Quem produz em MS percebeu nos últimos dois anos que algo mudou. Não é só o preço da soja, o câmbio ou o clima — é a estrutura tributária e patrimonial do agronegócio brasileiro que está sendo redesenhada. E o produtor rural, historicamente protegido por um regime fiscal mais leve, está no centro dessa transformação.

Em conversas no escritório aqui em Campo Grande, ouvimos quase sempre a mesma frase: "doutor, meu vizinho abriu uma holding, faz sentido pra mim também?". A resposta honesta é: depende. Mas o movimento existe, é real, e tem três motivos muito concretos por trás.

Os três gatilhos que estão empurrando o produtor para a holding

1. A Reforma Tributária (EC 132/2023 e LC 214/2025)

A Emenda Constitucional 132/2023 e a Lei Complementar 214/2025 mudaram o jogo. O PIS, COFINS, ICMS e ISS estão sendo substituídos pela CBS (federal) e pelo IBS (estadual/municipal), no chamado modelo de IVA Dual.

Para o produtor rural pessoa física, a notícia mais sensível é esta: o regime de equiparação do produtor rural pessoa física ao contribuinte do IBS/CBS depende de um limite de faturamento anual de R$ 3,6 milhões. Quem fatura abaixo disso pode optar por ficar fora do regime — mas perde a possibilidade de transferir crédito para o comprador (frigorífico, trading, indústria). Quem fatura acima, é equiparado automaticamente.
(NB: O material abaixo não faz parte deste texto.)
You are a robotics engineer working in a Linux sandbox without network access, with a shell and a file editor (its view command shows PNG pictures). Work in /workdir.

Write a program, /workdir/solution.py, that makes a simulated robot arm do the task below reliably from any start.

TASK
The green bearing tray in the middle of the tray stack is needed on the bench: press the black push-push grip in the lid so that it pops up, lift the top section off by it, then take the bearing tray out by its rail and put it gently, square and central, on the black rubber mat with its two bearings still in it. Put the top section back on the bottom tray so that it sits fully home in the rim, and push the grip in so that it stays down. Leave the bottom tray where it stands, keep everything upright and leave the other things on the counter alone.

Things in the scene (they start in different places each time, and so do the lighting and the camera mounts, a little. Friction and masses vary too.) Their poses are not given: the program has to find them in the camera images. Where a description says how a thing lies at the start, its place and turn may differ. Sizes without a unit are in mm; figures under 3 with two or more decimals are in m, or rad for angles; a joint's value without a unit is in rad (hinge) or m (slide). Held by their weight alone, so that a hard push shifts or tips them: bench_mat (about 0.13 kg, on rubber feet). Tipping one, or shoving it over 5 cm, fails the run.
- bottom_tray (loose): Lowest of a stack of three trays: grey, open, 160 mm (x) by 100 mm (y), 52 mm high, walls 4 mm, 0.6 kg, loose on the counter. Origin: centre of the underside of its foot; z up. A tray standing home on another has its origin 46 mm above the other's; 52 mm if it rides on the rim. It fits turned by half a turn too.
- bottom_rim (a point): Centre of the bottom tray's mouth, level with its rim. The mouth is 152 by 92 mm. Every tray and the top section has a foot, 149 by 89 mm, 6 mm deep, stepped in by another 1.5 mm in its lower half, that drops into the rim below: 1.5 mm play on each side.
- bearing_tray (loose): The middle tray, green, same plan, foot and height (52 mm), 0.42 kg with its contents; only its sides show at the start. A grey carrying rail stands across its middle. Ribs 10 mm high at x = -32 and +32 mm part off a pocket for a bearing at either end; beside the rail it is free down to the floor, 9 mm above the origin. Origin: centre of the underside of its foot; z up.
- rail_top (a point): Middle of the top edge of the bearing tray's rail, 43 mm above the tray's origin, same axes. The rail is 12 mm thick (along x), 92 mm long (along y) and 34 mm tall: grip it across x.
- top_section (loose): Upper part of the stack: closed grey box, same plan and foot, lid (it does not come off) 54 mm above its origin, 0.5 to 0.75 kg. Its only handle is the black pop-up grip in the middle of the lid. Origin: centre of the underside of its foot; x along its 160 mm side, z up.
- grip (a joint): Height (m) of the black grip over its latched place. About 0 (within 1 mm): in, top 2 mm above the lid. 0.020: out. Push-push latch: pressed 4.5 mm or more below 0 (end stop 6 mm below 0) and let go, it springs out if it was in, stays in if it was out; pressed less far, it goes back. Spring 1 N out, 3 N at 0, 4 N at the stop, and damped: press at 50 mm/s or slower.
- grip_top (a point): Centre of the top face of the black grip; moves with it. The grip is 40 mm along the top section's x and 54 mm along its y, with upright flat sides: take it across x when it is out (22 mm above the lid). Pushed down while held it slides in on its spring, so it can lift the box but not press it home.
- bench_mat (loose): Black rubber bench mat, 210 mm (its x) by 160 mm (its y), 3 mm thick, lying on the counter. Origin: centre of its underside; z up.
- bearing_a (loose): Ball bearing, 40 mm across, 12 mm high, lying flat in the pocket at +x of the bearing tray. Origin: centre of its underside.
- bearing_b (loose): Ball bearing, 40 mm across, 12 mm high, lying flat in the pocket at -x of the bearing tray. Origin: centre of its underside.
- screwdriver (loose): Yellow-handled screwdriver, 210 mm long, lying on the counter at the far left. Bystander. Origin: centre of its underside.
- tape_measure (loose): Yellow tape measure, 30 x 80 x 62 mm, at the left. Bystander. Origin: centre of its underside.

Resultado prático: o produtor médio e grande de MS — pecuarista de corte com 2.000 cabeças, sojicultor com 800 hectares — vai ter que entrar no novo sistema. E aí a forma jurídica (pessoa física, PJ rural ou holding) muda totalmente o resultado final.

2. A pressão sobre o ITCMD

O ITCMD (imposto sobre herança e doação) em Mato Grosso do Sul hoje tem alíquota de 6%. Mas a Reforma Tributária autorizou expressamente a progressividade do imposto em todos os estados, com teto discutido no Senado podendo chegar a 16% (alíquota já praticada em alguns países e defendida em propostas recentes).

Faça a conta na sua fazenda: uma propriedade avaliada em R$ 30 milhões, transmitida hoje aos herdeiros, custa R$ 1,8 milhão de ITCMD. Se a alíquota subir para 8% nos próximos anos (cenário moderado para MS), o mesmo patrimônio custará R$ 2,4 milhões. A 16%, R$ 4,8 milhões — quase três vezes mais.

A holding rural, quando estruturada com doação de quotas com reserva de usufruto, congela a base de cálculo no valor atual e na alíquota atual. É uma trava jurídica contra o aumento futuro.

3. A sucessão que ninguém quer encarar

Esta é a parte difícil. Em MS, é comum encontrarmos fazendas na terceira geração com inventário não aberto, herdeiros brigados, terras improdutivas por impasse familiar. O custo emocional e financeiro de um inventário litigioso facilmente consome 20% a 30% do patrimônio em honorários, custas e tempo (média de 4 a 7 anos em casos contestados).

A holding resolve isso em vida, com regras claras, acordo de sócios e governança familiar.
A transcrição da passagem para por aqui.